Critically ill Covid-19 patients at Buffalo hospitals will start receiving an experimental treatment involving an arthritis drug that showed promise in bringing some patients back from the brink of death in China.
The Food and Drug Administration Wednesday gave permission to researchers at Roswell Park Comprehensive Cancer Center and the University at Buffalo to help lead a clinical trial study of the drug, sarilumab, which they hope will prevent inflammation that chokes off breathing for those on ventilators.
“We literally heard about this study on Saturday, and what normally takes six months took a matter of four days with an incredible effort,” said Dr. Timothy Murphy, one of several leading researchers involved in the effort.
Hospitals in the Buffalo Niagara region are among a select few in the U.S., Italy, Spain, Germany, France, Canada and Russia that will initially test the drug on patients with Covid-19, according to drug manufacturer Regeneron Pharmaceuticals Inc. of Tarrytown, N.Y.
The initial trial will involve up to 400 patients worldwide, including those at Buffalo General Medical Center, Erie County Medical Center and Millard Fillmore Suburban Hospital.
Sarilumab (brand name Kevzara), an injectable drug, treats rheumatoid arthritis by blocking an inflammatory response. Researchers hope it will short-circuit the way the body’s immune system overreacts to the novel coronavirus, inflaming the lungs, causing pneumonia and, in the most severe cases, causing a deadly condition called acute respiratory distress syndrome.
The existing drug now becomes one of several that doctors in intensive care units across the world have started to give patients in last-ditch, life-saving efforts.
“There are probably dozens of drugs being tested. Most researchers are probably taking an anti-viral approach as opposed to an anti-inflammatory approach,” said Murphy, a SUNY distinguished professor and senior associate dean for clinical and translational research at the UB Jacobs School of Medicine and Biomedical Sciences.
Dr. Igor Puzanov, director of the Early Phase Clinical Trials Program at Roswell Park, and Gene Morse, a distinguished UB pharmacy professor, will lead the trial in the Buffalo Niagara region.
Puzanov is a nationally known cancer researcher. Morse is co-director of the SUNY Global Health Institute and director of the UB Center for Integrated Global Biomedical Sciences.
Four of five patients that health providers deem eligible for the study will get the drug. Two will receive 200 milligrams of sarilumab, two will get 400 milligrams and a fifth will receive a placebo. If results show it works at one of those dosages, a greater number of patients will start receiving the drug.
The effort is being launched after Chinese researchers described giving about 20 patients the drug with good results, a number far too small for scientists to see the treatment as something that should immediately become widespread.
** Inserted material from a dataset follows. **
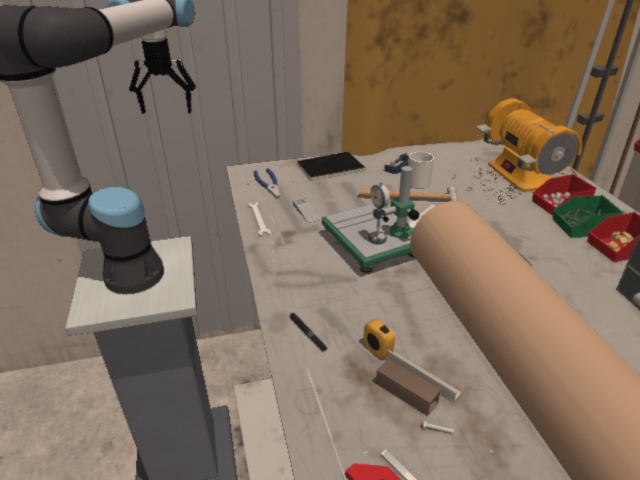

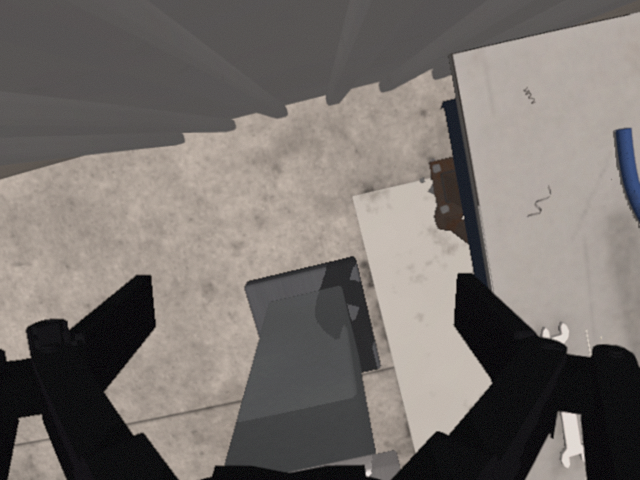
Those who treat the most serious Covid-19 cases describe some patients who improve slightly, then face an overexuberant inflammatory reaction that researchers suspect sarilumab may be able to address.
"There are probably 40 or 50 patients right now in the Kaleida Health facilities that would be eligible for this trial right now," said Murphy, an internist who specializes in infectious diseases.
He leads the UB Clinical and Translational Research Center on the Buffalo Niagara Medical Campus. The center functions as the hub of the Buffalo Translational Consortium, comprising the five university health sciences schools, Roswell Park, clinical partners UBMD, Kaleida Health, Erie County Medical Center and the Veterans Affairs Medical Center in Buffalo, along with several specialized research institutes and community partners.
The National Institutes of Health announced in February that it awarded nearly $22 million to continue the momentum of this five-year-old effort for another half decade.
Roughly three-quarters of all research studies never reach completion, often because of a lack of research participants, Murphy said.
“From the time that a first drug target is identified to FDA approval generally takes an average of 14 years and costs $1 billion to $2 billion – with a 95% failure rate of those initial targets,” he added.
Because sarilumab is an existing drug – and Covid-19 wreaks havoc as part of a global epidemic – the Buffalo researchers, along with others around the world, say existing drugs used to treat other conditions could potentially stop the novel coronavirus more quickly.
Morse said new drugs generally are tested first in laboratory cultures, move to animal studies and then are used in a growing number of patients to determine that the treatment outweighs side effects and other challenges over time.
Side effects such as serious liver and kidney disease are less likely in this case because the drug already has gone through rigorous study for treatment of arthritis, the regional researchers said, but unintended consequences remain, which is why the study still needs to be expedited carefully.
A data safety monitoring board will gauge the progress of sarilumab and other drug treatments as they are given to hospital patients.
The drug treatments that show promise with acceptable side effects would become more widely manufactured and distributed in a process would still likely take several months, Murphy said.
“This is a different circumstance,” he said. “But it also shows that when people put their mind to it, and when there's a collaborative effort, they will to try to come up with something that will benefit our community and change this pandemic.”